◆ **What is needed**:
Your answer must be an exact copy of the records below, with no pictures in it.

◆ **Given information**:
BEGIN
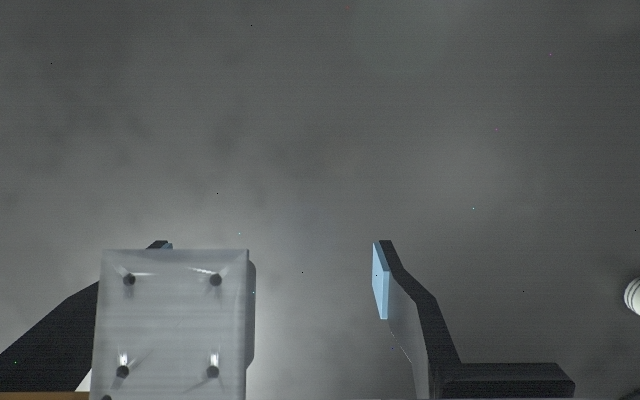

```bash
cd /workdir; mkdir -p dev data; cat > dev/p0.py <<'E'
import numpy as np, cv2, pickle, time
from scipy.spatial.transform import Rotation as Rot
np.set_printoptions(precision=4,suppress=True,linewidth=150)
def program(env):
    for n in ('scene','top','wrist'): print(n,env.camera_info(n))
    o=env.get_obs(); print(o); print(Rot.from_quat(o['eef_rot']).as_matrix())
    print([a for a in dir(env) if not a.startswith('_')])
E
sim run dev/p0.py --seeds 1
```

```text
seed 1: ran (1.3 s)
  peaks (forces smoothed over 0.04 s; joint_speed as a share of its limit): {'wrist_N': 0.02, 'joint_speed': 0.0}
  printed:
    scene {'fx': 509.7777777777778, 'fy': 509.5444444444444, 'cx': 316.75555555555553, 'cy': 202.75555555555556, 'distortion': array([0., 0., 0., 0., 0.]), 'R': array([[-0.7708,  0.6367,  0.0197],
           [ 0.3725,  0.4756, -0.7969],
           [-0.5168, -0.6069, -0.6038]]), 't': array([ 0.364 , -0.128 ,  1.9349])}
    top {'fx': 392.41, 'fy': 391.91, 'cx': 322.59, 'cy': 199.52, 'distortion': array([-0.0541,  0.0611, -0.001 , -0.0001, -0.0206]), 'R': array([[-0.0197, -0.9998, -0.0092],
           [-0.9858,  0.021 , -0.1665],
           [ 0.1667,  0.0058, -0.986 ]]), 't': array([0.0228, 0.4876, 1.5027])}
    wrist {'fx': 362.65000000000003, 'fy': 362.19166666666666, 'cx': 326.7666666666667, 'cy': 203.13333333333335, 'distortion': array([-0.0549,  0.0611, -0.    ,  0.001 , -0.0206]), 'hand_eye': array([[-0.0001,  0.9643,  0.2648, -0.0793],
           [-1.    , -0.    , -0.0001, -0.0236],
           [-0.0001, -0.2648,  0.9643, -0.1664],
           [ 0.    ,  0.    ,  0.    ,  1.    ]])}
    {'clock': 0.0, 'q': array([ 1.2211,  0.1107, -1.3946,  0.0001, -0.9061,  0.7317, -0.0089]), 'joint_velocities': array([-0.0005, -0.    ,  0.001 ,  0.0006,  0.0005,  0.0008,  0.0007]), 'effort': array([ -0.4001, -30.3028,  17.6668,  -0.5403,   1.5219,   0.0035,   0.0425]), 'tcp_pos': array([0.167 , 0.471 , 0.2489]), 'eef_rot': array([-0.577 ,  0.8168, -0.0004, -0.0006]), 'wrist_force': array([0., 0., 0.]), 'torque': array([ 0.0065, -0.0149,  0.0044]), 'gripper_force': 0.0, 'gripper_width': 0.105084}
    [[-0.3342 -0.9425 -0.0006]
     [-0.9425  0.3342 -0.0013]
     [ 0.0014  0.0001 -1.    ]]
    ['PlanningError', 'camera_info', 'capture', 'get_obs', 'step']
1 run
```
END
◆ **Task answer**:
```bash
cd /workdir; mkdir -p dev data; cat > dev/p0.py <<'E'
import numpy as np, cv2, pickle, time
from scipy.spatial.transform import Rotation as Rot
np.set_printoptions(precision=4,suppress=True,linewidth=150)
def program(env):
    for n in ('scene','top','wrist'): print(n,env.camera_info(n))
    o=env.get_obs(); print(o); print(Rot.from_quat(o['eef_rot']).as_matrix())
    print([a for a in dir(env) if not a.startswith('_')])
E
sim run dev/p0.py --seeds 1
```

```text
seed 1: ran (1.3 s)
  peaks (forces smoothed over 0.04 s; joint_speed as a share of its limit): {'wrist_N': 0.02, 'joint_speed': 0.0}
  printed:
    scene {'fx': 509.7777777777778, 'fy': 509.5444444444444, 'cx': 316.75555555555553, 'cy': 202.75555555555556, 'distortion': array([0., 0., 0., 0., 0.]), 'R': array([[-0.7708,  0.6367,  0.0197],
           [ 0.3725,  0.4756, -0.7969],
           [-0.5168, -0.6069, -0.6038]]), 't': array([ 0.364 , -0.128 ,  1.9349])}
    top {'fx': 392.41, 'fy': 391.91, 'cx': 322.59, 'cy': 199.52, 'distortion': array([-0.0541,  0.0611, -0.001 , -0.0001, -0.0206]), 'R': array([[-0.0197, -0.9998, -0.0092],
           [-0.9858,  0.021 , -0.1665],
           [ 0.1667,  0.0058, -0.986 ]]), 't': array([0.0228, 0.4876, 1.5027])}
    wrist {'fx': 362.65000000000003, 'fy': 362.19166666666666, 'cx': 326.7666666666667, 'cy': 203.13333333333335, 'distortion': array([-0.0549,  0.0611, -0.    ,  0.001 , -0.0206]), 'hand_eye': array([[-0.0001,  0.9643,  0.2648, -0.0793],
           [-1.    , -0.    , -0.0001, -0.0236],
           [-0.0001, -0.2648,  0.9643, -0.1664],
           [ 0.    ,  0.    ,  0.    ,  1.    ]])}
    {'clock': 0.0, 'q': array([ 1.2211,  0.1107, -1.3946,  0.0001, -0.9061,  0.7317, -0.0089]), 'joint_velocities': array([-0.0005, -0.    ,  0.001 ,  0.0006,  0.0005,  0.0008,  0.0007]), 'effort': array([ -0.4001, -30.3028,  17.6668,  -0.5403,   1.5219,   0.0035,   0.0425]), 'tcp_pos': array([0.167 , 0.471 , 0.2489]), 'eef_rot': array([-0.577 ,  0.8168, -0.0004, -0.0006]), 'wrist_force': array([0., 0., 0.]), 'torque': array([ 0.0065, -0.0149,  0.0044]), 'gripper_force': 0.0, 'gripper_width': 0.105084}
    [[-0.3342 -0.9425 -0.0006]
     [-0.9425  0.3342 -0.0013]
     [ 0.0014  0.0001 -1.    ]]
    ['PlanningError', 'camera_info', 'capture', 'get_obs', 'step']
1 run
```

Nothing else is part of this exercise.